К моему удивлению, из глаз Атоссы текли слезы, в то время как голос звучал ровно.
– Я бы хотела сказать, что наша последняя встреча прошла мирно. Но это не так. Дарий не мог забыть, что единственное законное признание получил через меня, и ненавидел свою зависимость. Не знаю почему. Может быть, он добился короны собственной хитростью, но вместе с короной получил меня, а через меня стал отцом Кирова внука. Чего еще может желать человек? Не знаю. Мне всегда было трудно в него проникнуть. И потом, мы мало виделись в последние годы. Конечно, его ум был расстроен болезнью. Я понимаю. И все равно, я не могла подумать, что он пошлет за Ариаменом. «Вы развяжете гражданскую войну, – сказала я. – Ариамен захочет стать наследником. Но мы не позволим. Это я обещаю». Так я сказала. О, я была тверда! Дарий пришел в ярость. Он пытался угрожать мне, но не мог. Его душил кашель. Но он смотрел на меня и изображал, что ножом перережет горло. Этот жест о многом мне сказал, и я пригрозила ему: «Если вы поощрите Ариамена, клянусь: я сама пойду в Пасаргады, я собственными руками подниму знамя Ахеменидов, я созову все кланы, и мы сделаем внука Кира нашим Великим Царем!» Тогда… – Атосса откинулась в своем кресле, – Дарий поднял правую руку и сжал кулак. Потом рука упала рядом с носилками. Он вытаращил глаза. Посмотрел на меня, как на незнакомку. Помнишь? Вежливо, но как-то очень отстраненно. Потом перестал дышать, все так же очень вежливо глядя на меня.
Атосса моргнула, ее глаза уже были совершенно сухими. Ее поглощали дела.
– Ариамен идет в Сузы. Будет гражданская война.
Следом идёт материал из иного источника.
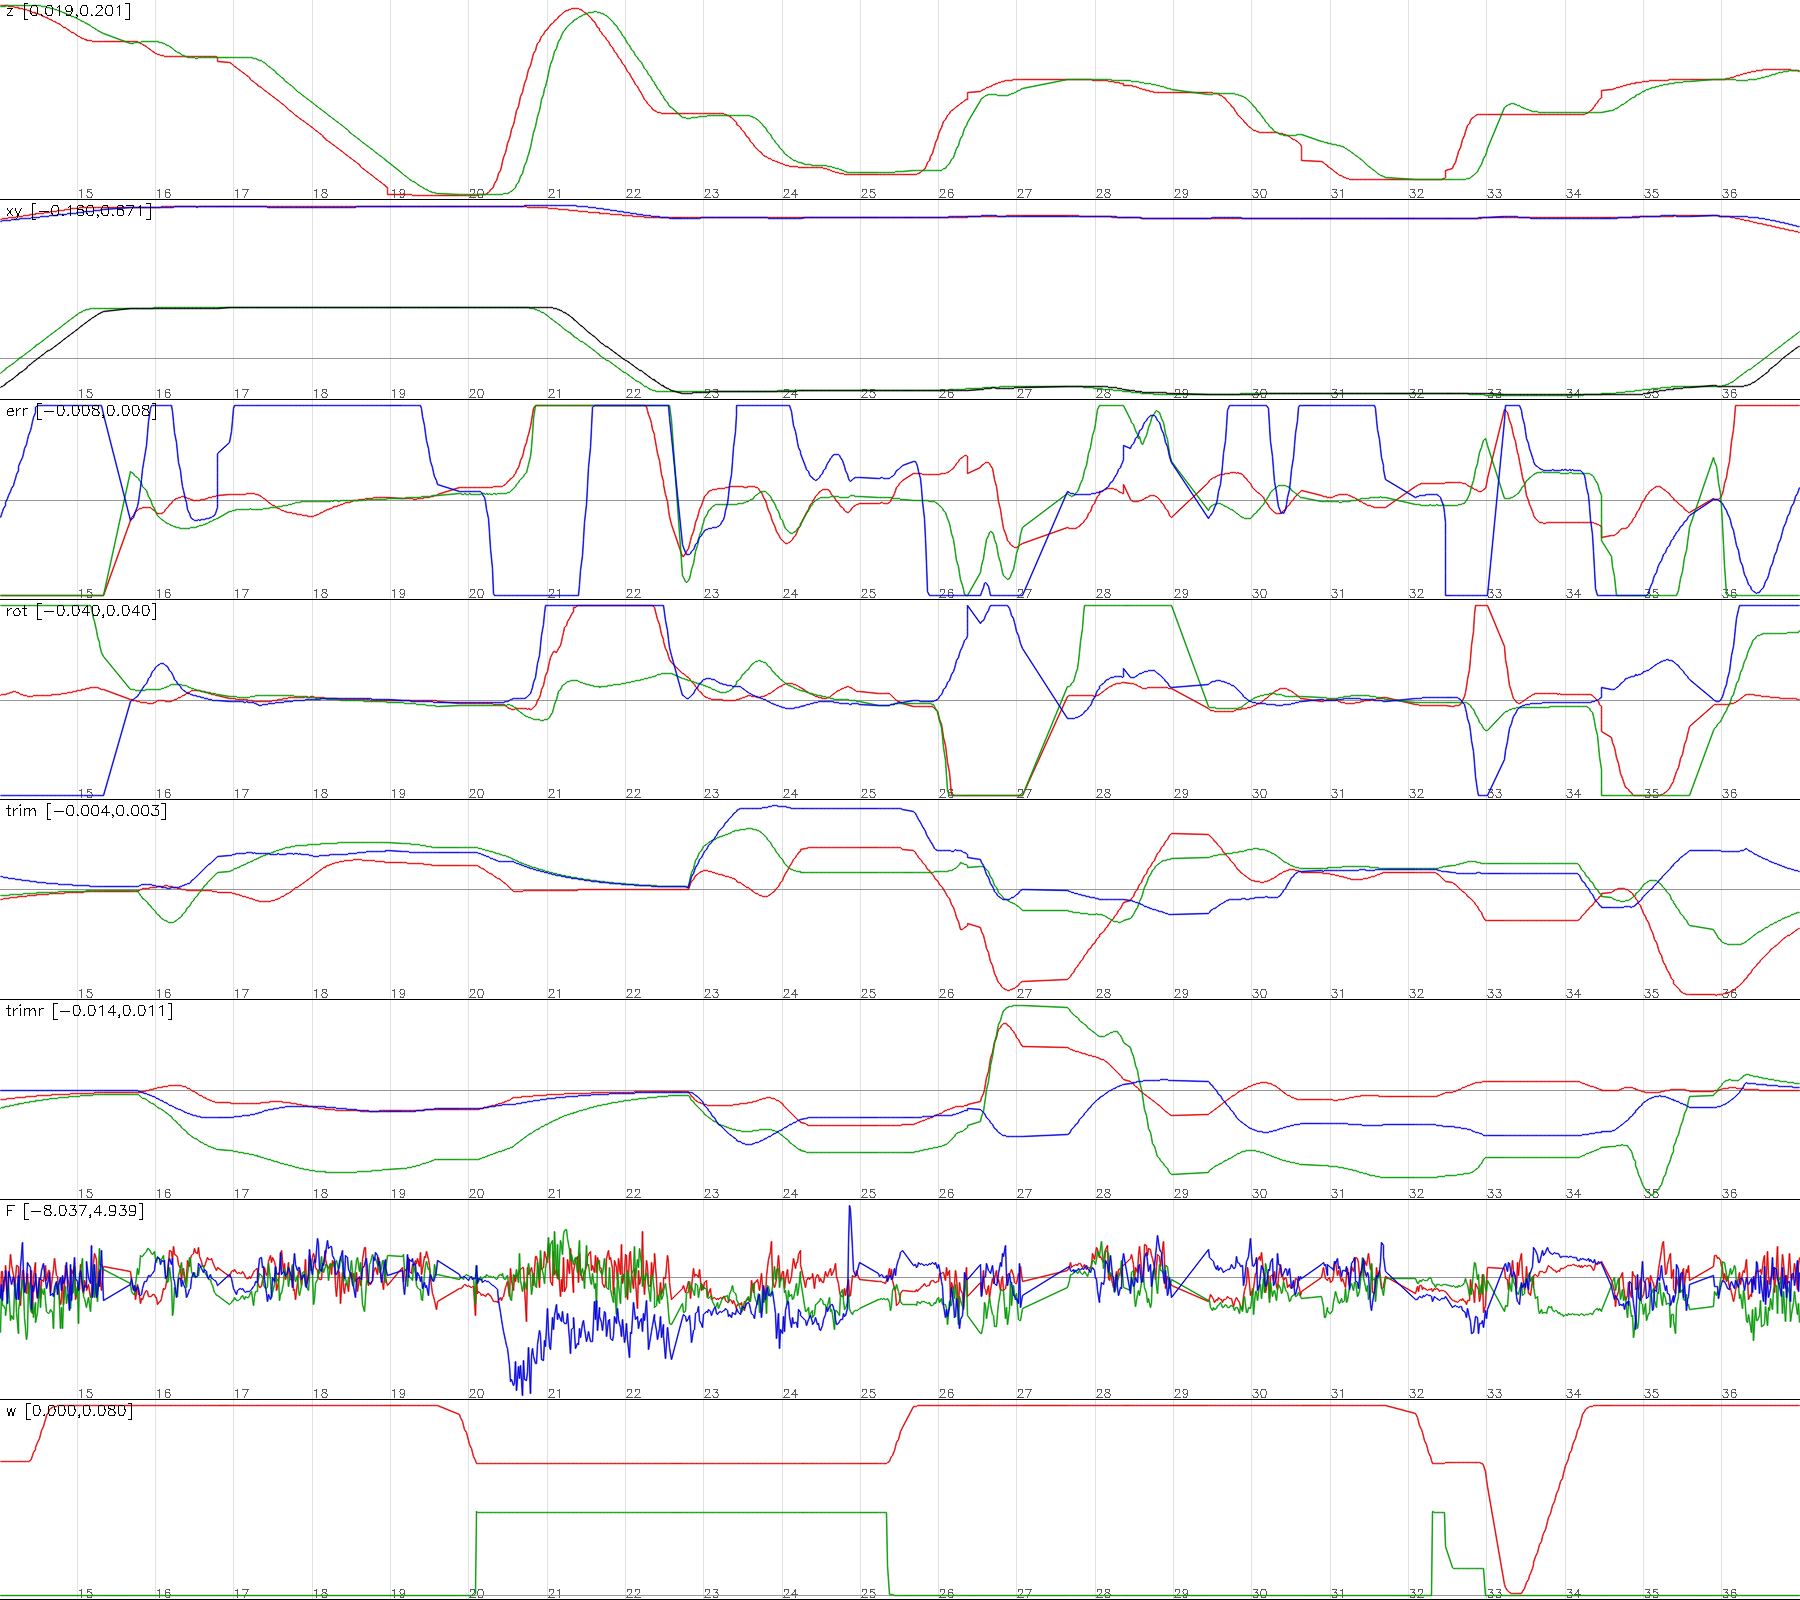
Но благодаря Ксерксу гражданская война не разгорелась. Через день после смерти Дария Ксеркс во главе десяти тысяч «бессмертных» вышел из Вавилона и завладел Сузским дворцом и сокровищницей. Из Суз он послал своего тестя Отана на переговоры с Ариаменом. Я так и не узнал подробностей этой встречи. Знаю только, что Ариамен был побежден без кровопролития. Как бы то ни было, в доказательство доброй воли он согласился присутствовать на коронации в Пасаргадах. Должен сказать, к чести Ксеркса, он не казнил своего самонадеянного брата. Как правило, в таких делах снисходительность ошибочна, поскольку редко найдешь человека, способного простить простившего его. Но Ариамен оказался исключением. Он был предан брату. Позднее он погиб в Греческих войнах.
Поначалу Ксеркс понимал людей со всем их тщеславием.